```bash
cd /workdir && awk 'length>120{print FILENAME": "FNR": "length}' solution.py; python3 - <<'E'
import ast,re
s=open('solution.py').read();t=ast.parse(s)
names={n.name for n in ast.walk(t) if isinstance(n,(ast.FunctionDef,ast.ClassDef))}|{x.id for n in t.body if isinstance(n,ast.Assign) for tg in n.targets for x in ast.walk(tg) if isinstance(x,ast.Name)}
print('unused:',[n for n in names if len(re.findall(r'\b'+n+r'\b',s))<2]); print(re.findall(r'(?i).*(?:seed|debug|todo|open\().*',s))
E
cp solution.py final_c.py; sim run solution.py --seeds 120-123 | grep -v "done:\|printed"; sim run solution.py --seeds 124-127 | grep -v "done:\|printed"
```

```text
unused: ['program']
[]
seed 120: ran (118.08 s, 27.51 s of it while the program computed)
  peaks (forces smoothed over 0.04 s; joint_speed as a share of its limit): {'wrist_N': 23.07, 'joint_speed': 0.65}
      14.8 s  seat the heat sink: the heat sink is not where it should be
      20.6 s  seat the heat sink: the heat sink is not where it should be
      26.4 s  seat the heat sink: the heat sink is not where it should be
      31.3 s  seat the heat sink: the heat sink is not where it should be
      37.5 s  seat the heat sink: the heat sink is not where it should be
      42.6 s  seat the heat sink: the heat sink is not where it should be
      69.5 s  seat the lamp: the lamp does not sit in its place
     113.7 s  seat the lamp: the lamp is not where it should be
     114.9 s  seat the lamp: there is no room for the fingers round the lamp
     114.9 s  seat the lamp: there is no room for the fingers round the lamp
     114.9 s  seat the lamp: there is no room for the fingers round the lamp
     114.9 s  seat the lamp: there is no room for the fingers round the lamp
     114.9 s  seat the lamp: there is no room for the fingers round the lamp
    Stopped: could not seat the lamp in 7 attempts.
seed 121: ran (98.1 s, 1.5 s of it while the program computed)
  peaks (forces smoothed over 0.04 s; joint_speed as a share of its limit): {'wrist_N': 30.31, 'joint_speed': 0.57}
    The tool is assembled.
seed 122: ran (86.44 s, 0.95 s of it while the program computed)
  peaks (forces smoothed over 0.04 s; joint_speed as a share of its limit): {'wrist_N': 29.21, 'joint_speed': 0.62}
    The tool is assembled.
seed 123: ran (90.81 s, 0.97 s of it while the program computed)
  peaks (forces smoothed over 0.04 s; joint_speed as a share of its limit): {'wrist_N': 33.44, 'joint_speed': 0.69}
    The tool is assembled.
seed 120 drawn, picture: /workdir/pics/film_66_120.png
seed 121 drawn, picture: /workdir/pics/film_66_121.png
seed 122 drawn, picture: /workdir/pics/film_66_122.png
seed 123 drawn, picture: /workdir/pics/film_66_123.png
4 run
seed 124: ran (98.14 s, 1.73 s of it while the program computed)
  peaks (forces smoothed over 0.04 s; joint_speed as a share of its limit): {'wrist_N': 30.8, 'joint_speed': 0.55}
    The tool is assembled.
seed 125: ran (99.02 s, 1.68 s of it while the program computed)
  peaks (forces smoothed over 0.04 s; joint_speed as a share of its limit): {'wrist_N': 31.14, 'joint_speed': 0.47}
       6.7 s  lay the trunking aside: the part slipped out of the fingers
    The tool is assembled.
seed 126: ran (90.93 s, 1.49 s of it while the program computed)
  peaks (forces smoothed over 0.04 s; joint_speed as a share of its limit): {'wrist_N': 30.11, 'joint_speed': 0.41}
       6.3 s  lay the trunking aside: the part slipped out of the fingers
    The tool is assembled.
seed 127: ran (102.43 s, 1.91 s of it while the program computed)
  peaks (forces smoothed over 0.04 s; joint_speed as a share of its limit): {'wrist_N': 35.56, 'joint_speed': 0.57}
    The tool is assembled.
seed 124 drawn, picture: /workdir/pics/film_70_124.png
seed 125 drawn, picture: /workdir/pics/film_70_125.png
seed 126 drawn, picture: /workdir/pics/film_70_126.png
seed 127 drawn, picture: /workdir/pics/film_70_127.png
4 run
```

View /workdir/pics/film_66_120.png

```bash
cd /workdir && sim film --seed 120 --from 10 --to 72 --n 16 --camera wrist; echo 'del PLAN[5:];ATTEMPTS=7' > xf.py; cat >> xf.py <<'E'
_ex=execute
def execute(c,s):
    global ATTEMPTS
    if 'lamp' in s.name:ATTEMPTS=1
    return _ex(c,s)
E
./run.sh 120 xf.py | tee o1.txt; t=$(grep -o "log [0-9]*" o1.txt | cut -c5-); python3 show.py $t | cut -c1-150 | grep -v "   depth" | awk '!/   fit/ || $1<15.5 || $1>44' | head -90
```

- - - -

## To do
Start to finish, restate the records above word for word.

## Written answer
```bash
cd /workdir && awk 'length>120{print FILENAME": "FNR": "length}' solution.py; python3 - <<'E'
import ast,re
s=open('solution.py').read();t=ast.parse(s)
names={n.name for n in ast.walk(t) if isinstance(n,(ast.FunctionDef,ast.ClassDef))}|{x.id for n in t.body if isinstance(n,ast.Assign) for tg in n.targets for x in ast.walk(tg) if isinstance(x,ast.Name)}
print('unused:',[n for n in names if len(re.findall(r'\b'+n+r'\b',s))<2]); print(re.findall(r'(?i).*(?:seed|debug|todo|open\().*',s))
E
cp solution.py final_c.py; sim run solution.py --seeds 120-123 | grep -v "done:\|printed"; sim run solution.py --seeds 124-127 | grep -v "done:\|printed"
```

```text
unused: ['program']
[]
seed 120: ran (118.08 s, 27.51 s of it while the program computed)
  peaks (forces smoothed over 0.04 s; joint_speed as a share of its limit): {'wrist_N': 23.07, 'joint_speed': 0.65}
      14.8 s  seat the heat sink: the heat sink is not where it should be
      20.6 s  seat the heat sink: the heat sink is not where it should be
      26.4 s  seat the heat sink: the heat sink is not where it should be
      31.3 s  seat the heat sink: the heat sink is not where it should be
      37.5 s  seat the heat sink: the heat sink is not where it should be
      42.6 s  seat the heat sink: the heat sink is not where it should be
      69.5 s  seat the lamp: the lamp does not sit in its place
     113.7 s  seat the lamp: the lamp is not where it should be
     114.9 s  seat the lamp: there is no room for the fingers round the lamp
     114.9 s  seat the lamp: there is no room for the fingers round the lamp
     114.9 s  seat the lamp: there is no room for the fingers round the lamp
     114.9 s  seat the lamp: there is no room for the fingers round the lamp
     114.9 s  seat the lamp: there is no room for the fingers round the lamp
    Stopped: could not seat the lamp in 7 attempts.
seed 121: ran (98.1 s, 1.5 s of it while the program computed)
  peaks (forces smoothed over 0.04 s; joint_speed as a share of its limit): {'wrist_N': 30.31, 'joint_speed': 0.57}
    The tool is assembled.
seed 122: ran (86.44 s, 0.95 s of it while the program computed)
  peaks (forces smoothed over 0.04 s; joint_speed as a share of its limit): {'wrist_N': 29.21, 'joint_speed': 0.62}
    The tool is assembled.
seed 123: ran (90.81 s, 0.97 s of it while the program computed)
  peaks (forces smoothed over 0.04 s; joint_speed as a share of its limit): {'wrist_N': 33.44, 'joint_speed': 0.69}
    The tool is assembled.
seed 120 drawn, picture: /workdir/pics/film_66_120.png
seed 121 drawn, picture: /workdir/pics/film_66_121.png
seed 122 drawn, picture: /workdir/pics/film_66_122.png
seed 123 drawn, picture: /workdir/pics/film_66_123.png
4 run
seed 124: ran (98.14 s, 1.73 s of it while the program computed)
  peaks (forces smoothed over 0.04 s; joint_speed as a share of its limit): {'wrist_N': 30.8, 'joint_speed': 0.55}
    The tool is assembled.
seed 125: ran (99.02 s, 1.68 s of it while the program computed)
  peaks (forces smoothed over 0.04 s; joint_speed as a share of its limit): {'wrist_N': 31.14, 'joint_speed': 0.47}
       6.7 s  lay the trunking aside: the part slipped out of the fingers
    The tool is assembled.
seed 126: ran (90.93 s, 1.49 s of it while the program computed)
  peaks (forces smoothed over 0.04 s; joint_speed as a share of its limit): {'wrist_N': 30.11, 'joint_speed': 0.41}
       6.3 s  lay the trunking aside: the part slipped out of the fingers
    The tool is assembled.
seed 127: ran (102.43 s, 1.91 s of it while the program computed)
  peaks (forces smoothed over 0.04 s; joint_speed as a share of its limit): {'wrist_N': 35.56, 'joint_speed': 0.57}
    The tool is assembled.
seed 124 drawn, picture: /workdir/pics/film_70_124.png
seed 125 drawn, picture: /workdir/pics/film_70_125.png
seed 126 drawn, picture: /workdir/pics/film_70_126.png
seed 127 drawn, picture: /workdir/pics/film_70_127.png
4 run
```

View /workdir/pics/film_66_120.png

```bash
cd /workdir && sim film --seed 120 --from 10 --to 72 --n 16 --camera wrist; echo 'del PLAN[5:];ATTEMPTS=7' > xf.py; cat >> xf.py <<'E'
_ex=execute
def execute(c,s):
    global ATTEMPTS
    if 'lamp' in s.name:ATTEMPTS=1
    return _ex(c,s)
E
./run.sh 120 xf.py | tee o1.txt; t=$(grep -o "log [0-9]*" o1.txt | cut -c5-); python3 show.py $t | cut -c1-150 | grep -v "   depth" | awk '!/   fit/ || $1<15.5 || $1>44' | head -90
```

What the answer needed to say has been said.